The safety industry has been much slower to adapt new technology than almost any other. Every professional interviewed had their own theory on the why, but everyone agreed that there is a cultural shift happening. Companies are finally beginning to see the benefits of incorporating and applying innovative technology to their safety programs. “Inconsistency, things get lost in the shuffle, things aren’t filled out all the way…in addition to having an incident, people don’t want to have to come back and fill out a bunch of paperwork,” an EH&S professional shared. Using technology to report incidents, storing regulatory records, providing employee training on their personal device and maintaining certification logs is only the start to where innovation can take the safety industry.
The Takeaway
Like most Americans, EH&S professionals have more similarities than differences. Not everyone started on the line or in the classroom, but regardless of where the journey began, they have arrived at the same place. The industry is adapting to changes in our culture, changes in regulatory requirements, breakthroughs in technology and studies in the psychology of safety. Because safety professionals are dedicated to improving the workplace for every worker, they are open to ideas and change that drive real improvements in the way we approach safety.

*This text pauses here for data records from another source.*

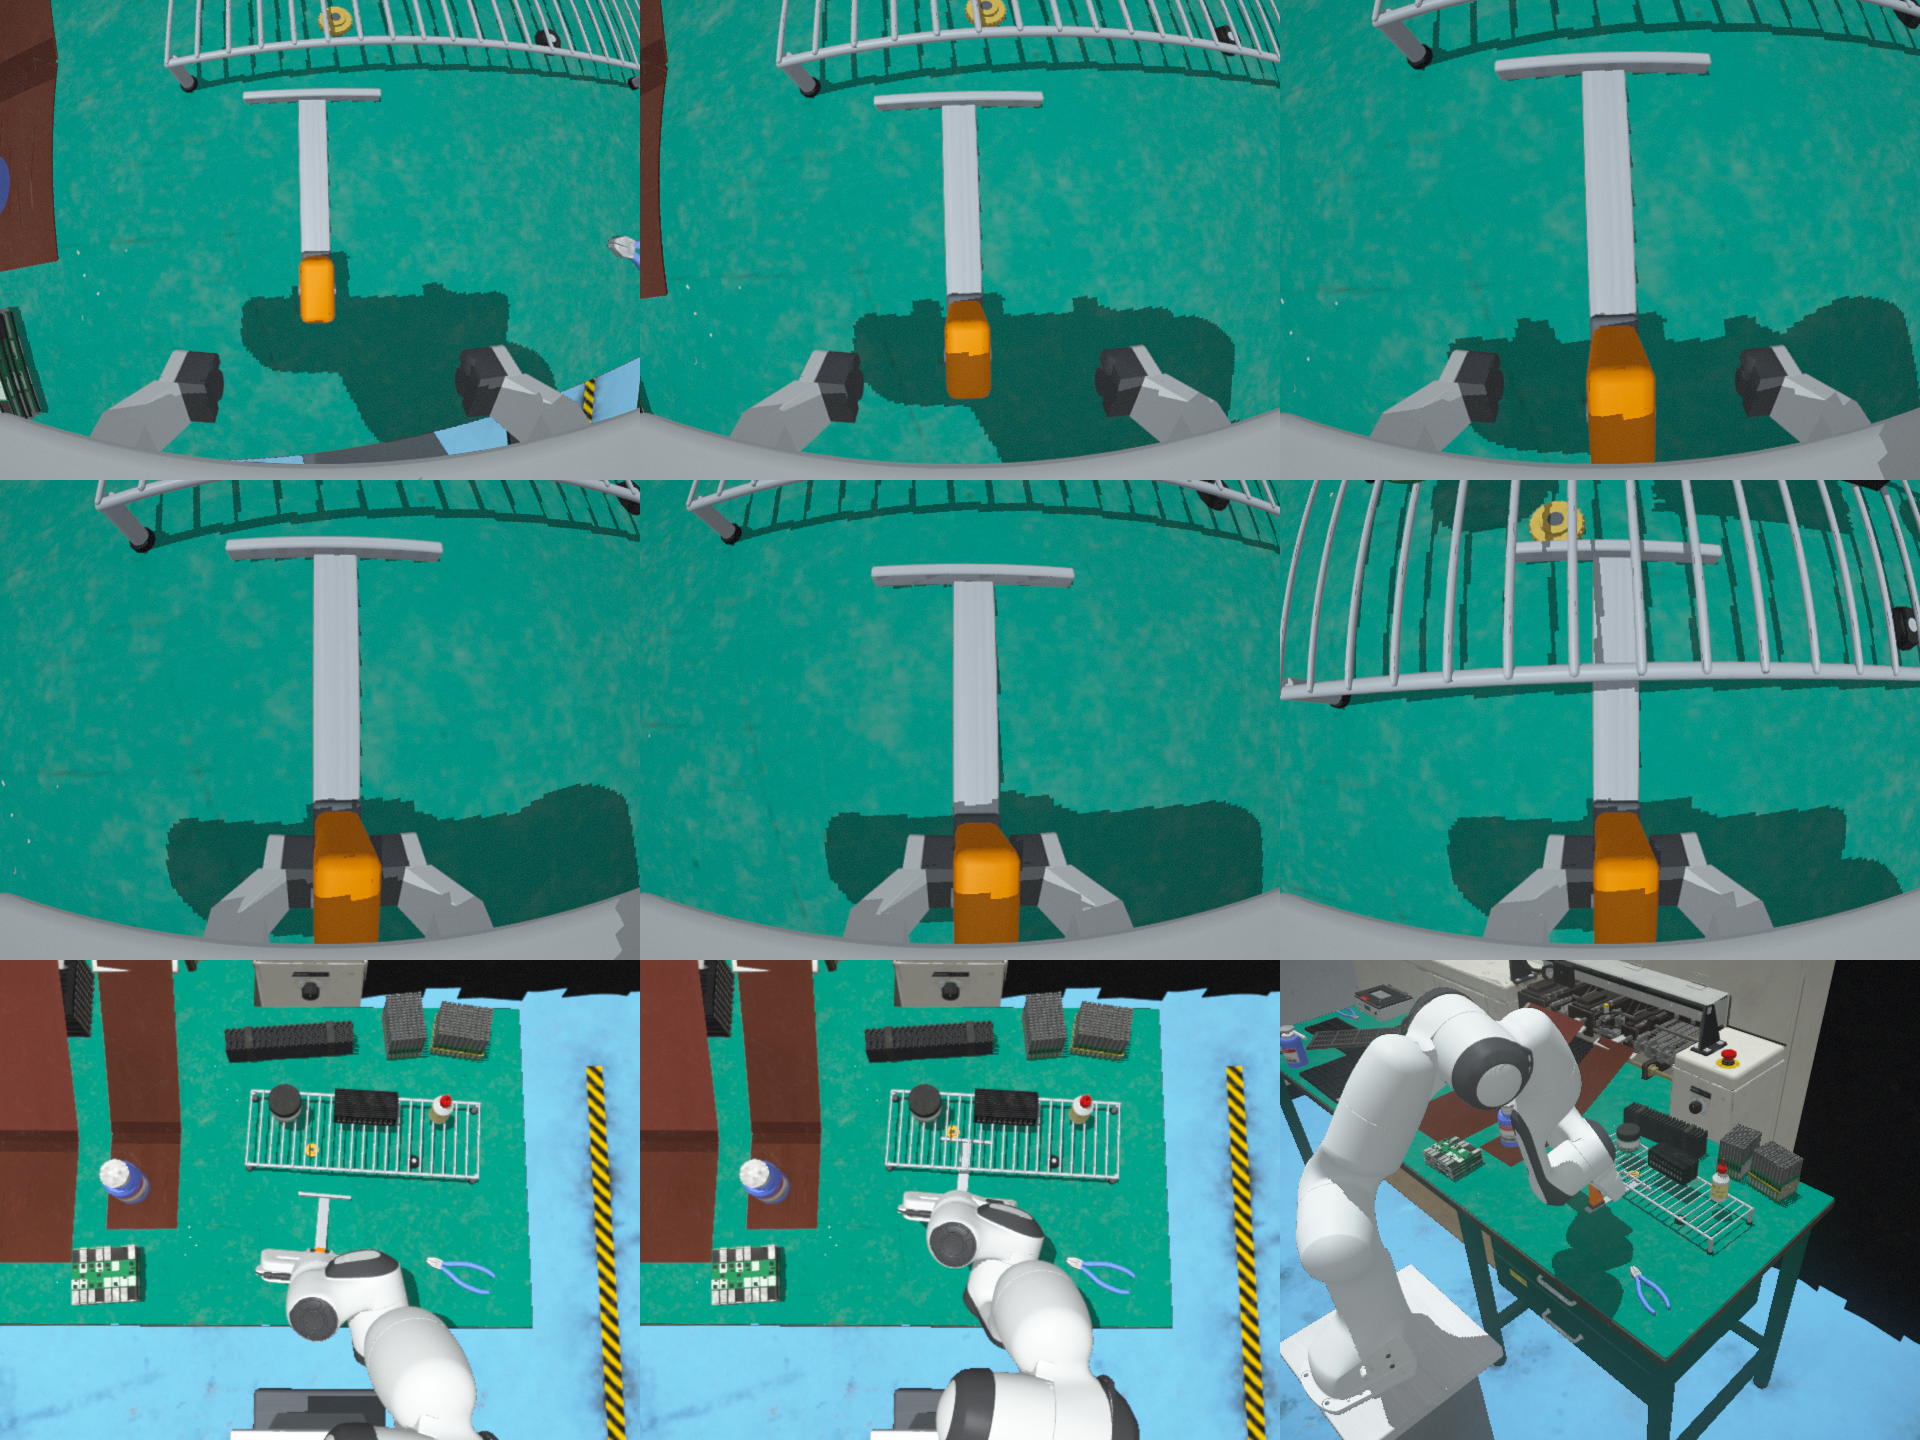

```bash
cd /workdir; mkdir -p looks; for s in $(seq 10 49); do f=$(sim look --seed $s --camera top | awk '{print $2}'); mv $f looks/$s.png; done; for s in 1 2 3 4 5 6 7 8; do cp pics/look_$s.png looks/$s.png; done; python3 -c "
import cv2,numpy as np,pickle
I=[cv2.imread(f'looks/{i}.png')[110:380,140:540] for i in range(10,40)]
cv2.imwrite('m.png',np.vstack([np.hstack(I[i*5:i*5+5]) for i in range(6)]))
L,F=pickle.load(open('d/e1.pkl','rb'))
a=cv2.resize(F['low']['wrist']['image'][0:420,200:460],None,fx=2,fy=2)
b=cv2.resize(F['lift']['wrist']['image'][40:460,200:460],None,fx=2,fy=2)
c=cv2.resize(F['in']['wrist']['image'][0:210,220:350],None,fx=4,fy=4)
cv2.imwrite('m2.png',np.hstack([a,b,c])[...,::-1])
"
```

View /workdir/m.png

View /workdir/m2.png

At Sospes, we continue to learn what industry professionals need today while anticipating the technology they will need in the future. We are adapting to regulatory changes and requirements to ensure our customers stay compliant. And we understand the need for communication and engaging a workforce in a company’s safety culture. I learned many things from my summer travels, but most of all I re-affirmed our commitment to providing the most innovative software solutions for managing worker safety and well-being.